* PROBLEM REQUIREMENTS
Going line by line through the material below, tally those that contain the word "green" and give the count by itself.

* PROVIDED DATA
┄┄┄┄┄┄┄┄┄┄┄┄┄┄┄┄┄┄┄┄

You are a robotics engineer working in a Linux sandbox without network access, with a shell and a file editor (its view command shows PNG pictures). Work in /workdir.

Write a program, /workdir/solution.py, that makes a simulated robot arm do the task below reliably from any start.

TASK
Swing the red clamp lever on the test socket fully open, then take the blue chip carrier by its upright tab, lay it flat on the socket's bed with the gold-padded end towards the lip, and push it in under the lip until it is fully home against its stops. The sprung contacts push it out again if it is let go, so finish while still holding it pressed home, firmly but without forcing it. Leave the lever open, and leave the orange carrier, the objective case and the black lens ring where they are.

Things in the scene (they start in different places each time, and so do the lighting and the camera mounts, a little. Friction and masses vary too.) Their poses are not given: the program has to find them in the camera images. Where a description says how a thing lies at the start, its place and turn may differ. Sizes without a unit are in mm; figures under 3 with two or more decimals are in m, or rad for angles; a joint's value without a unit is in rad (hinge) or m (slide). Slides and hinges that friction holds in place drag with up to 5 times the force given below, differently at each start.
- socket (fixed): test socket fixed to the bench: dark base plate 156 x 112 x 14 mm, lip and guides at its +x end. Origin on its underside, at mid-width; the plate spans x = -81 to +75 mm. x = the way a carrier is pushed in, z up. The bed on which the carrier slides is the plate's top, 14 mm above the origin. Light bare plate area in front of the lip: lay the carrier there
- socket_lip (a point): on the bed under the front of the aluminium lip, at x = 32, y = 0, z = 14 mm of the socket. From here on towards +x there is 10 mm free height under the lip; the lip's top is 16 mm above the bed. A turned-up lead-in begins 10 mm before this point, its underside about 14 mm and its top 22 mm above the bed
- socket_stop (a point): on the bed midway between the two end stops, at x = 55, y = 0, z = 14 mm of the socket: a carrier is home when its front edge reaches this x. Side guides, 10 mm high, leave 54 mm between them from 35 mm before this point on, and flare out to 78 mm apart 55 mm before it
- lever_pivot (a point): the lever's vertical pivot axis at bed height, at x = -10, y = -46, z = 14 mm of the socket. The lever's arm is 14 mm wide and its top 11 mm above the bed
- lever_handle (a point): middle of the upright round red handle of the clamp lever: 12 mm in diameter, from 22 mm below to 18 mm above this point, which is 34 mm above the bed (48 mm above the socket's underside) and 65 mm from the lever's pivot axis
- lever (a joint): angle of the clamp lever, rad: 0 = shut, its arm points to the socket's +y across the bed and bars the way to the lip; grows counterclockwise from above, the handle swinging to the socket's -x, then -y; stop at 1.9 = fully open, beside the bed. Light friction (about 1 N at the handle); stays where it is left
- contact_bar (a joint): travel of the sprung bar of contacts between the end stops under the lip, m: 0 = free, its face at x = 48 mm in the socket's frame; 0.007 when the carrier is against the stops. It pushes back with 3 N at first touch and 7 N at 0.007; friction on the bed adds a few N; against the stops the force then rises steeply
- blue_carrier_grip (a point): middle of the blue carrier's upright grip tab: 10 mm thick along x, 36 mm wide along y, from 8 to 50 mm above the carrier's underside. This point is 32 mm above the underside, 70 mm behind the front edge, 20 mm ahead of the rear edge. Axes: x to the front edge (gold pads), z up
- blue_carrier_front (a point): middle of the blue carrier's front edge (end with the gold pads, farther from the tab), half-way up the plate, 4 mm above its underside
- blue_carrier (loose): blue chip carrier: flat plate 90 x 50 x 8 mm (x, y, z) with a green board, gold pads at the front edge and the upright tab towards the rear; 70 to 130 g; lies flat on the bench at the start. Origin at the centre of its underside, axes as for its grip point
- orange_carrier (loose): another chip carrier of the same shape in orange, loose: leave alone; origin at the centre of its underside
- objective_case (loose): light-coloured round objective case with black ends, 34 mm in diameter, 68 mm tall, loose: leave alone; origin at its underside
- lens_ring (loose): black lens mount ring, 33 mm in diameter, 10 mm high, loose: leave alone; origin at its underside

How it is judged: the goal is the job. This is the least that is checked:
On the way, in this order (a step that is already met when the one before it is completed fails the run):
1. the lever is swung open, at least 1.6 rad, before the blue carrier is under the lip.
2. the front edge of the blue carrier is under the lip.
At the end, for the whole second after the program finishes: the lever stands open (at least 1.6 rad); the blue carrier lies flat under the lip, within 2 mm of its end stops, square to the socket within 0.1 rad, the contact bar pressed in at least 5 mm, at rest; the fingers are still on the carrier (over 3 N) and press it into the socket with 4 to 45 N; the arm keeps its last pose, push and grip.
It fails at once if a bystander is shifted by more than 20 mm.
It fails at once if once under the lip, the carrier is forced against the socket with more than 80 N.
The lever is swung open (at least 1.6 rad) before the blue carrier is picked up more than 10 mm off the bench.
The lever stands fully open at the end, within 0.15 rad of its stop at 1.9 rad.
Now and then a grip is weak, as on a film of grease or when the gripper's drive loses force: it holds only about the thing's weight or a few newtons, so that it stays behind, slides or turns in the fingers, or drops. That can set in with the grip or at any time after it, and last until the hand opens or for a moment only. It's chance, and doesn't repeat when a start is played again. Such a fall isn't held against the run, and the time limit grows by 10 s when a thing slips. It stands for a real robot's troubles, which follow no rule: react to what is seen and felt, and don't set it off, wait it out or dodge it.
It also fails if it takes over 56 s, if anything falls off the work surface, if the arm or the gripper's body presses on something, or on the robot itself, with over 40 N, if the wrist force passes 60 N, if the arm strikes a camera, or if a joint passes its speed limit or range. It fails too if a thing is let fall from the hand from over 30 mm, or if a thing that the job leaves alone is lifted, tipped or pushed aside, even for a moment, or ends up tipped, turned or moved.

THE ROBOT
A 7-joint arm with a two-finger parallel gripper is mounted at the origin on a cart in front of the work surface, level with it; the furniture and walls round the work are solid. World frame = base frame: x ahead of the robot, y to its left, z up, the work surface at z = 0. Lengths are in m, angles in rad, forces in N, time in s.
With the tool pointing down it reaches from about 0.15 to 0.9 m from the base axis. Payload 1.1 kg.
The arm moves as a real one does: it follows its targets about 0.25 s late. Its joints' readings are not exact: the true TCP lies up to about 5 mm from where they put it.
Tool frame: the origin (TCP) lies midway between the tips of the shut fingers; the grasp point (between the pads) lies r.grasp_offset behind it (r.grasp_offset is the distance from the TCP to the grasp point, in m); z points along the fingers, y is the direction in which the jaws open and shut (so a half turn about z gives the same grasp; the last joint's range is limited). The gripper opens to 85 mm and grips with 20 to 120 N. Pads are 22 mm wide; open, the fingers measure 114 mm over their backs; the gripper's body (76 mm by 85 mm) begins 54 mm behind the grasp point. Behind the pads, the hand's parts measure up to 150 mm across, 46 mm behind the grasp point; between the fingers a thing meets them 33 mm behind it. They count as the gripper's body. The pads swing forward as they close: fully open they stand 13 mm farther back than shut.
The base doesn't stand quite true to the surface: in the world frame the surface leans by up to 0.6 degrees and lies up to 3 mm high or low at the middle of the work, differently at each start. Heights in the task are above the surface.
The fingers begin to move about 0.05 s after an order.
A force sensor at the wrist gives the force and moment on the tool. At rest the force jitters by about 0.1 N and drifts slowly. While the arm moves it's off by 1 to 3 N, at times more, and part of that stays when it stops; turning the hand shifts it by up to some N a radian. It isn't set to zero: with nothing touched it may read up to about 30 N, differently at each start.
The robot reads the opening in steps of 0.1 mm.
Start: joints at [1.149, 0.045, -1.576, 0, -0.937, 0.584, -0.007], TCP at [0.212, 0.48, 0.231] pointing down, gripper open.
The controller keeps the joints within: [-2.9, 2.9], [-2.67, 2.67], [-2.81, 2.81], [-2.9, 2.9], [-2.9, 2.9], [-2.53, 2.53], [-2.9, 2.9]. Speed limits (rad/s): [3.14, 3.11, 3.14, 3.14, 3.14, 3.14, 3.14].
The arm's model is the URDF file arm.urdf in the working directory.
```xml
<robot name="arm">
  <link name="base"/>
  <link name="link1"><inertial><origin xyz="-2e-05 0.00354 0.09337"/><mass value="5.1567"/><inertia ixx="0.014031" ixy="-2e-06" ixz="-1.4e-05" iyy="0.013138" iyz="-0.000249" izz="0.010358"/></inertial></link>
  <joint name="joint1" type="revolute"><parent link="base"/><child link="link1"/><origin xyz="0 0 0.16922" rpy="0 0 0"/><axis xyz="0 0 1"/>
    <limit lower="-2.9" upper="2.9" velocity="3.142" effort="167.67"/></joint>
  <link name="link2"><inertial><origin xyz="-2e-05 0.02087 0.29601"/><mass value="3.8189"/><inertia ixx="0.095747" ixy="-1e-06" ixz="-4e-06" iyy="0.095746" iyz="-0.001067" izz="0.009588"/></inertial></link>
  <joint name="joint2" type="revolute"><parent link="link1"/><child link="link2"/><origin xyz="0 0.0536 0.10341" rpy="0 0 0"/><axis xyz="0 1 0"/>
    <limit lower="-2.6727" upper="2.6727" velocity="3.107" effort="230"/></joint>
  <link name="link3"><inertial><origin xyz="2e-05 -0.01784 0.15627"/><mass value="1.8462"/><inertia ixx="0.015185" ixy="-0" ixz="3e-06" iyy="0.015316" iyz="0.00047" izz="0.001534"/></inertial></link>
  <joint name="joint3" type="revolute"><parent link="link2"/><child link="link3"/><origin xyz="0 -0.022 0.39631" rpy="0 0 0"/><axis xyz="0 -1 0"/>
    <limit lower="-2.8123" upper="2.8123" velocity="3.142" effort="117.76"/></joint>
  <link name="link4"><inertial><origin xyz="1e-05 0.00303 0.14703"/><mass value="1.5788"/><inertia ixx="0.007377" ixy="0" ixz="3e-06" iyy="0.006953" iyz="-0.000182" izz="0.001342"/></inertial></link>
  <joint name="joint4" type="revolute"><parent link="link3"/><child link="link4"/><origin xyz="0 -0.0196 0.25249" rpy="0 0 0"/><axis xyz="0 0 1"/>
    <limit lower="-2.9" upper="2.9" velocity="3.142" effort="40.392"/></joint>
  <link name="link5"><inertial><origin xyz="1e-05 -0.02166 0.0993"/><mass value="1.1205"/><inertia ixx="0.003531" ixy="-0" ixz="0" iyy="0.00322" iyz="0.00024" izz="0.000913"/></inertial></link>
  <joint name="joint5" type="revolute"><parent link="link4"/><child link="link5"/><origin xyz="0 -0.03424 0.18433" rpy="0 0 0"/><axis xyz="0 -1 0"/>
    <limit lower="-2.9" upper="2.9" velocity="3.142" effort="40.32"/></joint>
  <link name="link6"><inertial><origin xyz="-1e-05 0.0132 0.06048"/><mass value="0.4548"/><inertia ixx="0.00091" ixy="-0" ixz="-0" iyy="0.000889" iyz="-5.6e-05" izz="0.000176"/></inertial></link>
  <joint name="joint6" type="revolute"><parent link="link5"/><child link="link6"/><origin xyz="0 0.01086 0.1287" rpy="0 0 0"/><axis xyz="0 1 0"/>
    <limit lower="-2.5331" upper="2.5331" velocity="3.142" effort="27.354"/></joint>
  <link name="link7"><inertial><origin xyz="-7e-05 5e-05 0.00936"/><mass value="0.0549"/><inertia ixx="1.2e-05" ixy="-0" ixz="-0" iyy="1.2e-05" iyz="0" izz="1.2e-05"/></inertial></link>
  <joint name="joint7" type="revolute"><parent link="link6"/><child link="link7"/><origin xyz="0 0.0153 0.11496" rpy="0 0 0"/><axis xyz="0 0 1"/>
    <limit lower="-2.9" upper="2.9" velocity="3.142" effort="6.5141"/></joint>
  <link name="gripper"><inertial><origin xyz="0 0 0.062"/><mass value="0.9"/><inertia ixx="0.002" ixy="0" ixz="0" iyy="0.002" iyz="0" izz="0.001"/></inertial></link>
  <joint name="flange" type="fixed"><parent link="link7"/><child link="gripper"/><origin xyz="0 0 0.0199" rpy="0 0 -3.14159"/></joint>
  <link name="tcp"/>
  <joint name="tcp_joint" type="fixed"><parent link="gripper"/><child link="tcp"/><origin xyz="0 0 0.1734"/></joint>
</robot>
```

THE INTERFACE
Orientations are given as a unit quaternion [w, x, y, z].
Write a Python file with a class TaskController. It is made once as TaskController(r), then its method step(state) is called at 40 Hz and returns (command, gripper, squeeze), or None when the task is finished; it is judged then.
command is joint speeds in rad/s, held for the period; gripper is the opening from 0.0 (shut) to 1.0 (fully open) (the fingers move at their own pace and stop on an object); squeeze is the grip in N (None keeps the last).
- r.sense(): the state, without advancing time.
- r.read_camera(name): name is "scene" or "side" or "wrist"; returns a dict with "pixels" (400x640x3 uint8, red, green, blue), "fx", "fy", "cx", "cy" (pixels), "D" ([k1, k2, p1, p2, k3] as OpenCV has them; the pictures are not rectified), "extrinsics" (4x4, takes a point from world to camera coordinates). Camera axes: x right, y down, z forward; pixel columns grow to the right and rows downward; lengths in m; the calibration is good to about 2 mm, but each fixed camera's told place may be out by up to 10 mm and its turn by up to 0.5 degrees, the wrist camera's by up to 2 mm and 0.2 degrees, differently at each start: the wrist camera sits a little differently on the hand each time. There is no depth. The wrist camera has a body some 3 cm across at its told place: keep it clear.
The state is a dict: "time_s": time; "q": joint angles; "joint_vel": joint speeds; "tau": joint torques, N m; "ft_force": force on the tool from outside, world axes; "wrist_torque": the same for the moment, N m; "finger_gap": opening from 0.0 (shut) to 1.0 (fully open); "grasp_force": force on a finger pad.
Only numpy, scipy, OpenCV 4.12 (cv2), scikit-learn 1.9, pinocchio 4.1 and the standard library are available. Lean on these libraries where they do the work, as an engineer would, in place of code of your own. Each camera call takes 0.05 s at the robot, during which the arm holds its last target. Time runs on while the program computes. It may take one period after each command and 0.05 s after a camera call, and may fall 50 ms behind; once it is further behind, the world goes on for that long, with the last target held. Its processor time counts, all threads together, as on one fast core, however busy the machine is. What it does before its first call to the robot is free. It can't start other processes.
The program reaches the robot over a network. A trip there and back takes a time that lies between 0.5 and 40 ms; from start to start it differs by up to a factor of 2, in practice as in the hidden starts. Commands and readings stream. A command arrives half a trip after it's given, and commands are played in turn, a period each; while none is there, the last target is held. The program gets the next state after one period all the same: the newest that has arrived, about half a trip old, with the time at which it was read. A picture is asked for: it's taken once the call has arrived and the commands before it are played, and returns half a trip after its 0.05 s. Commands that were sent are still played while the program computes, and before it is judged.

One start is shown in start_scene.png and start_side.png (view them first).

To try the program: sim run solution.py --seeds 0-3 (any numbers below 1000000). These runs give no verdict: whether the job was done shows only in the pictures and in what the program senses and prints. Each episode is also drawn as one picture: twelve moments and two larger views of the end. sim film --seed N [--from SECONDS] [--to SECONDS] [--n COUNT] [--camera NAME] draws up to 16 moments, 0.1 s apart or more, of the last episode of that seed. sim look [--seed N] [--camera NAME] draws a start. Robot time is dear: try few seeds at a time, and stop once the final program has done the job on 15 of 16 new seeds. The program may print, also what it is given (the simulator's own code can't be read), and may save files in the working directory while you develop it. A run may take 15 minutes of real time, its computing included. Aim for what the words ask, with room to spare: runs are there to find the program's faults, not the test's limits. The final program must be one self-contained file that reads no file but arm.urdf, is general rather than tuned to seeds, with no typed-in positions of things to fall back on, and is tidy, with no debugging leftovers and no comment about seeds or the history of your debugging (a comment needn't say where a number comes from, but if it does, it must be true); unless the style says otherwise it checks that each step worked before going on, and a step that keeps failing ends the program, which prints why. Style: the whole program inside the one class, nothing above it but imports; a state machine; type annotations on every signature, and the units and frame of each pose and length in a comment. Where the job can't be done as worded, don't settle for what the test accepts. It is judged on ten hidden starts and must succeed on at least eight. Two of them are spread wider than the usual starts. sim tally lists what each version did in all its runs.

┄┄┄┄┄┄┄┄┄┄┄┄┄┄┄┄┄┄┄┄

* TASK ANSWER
2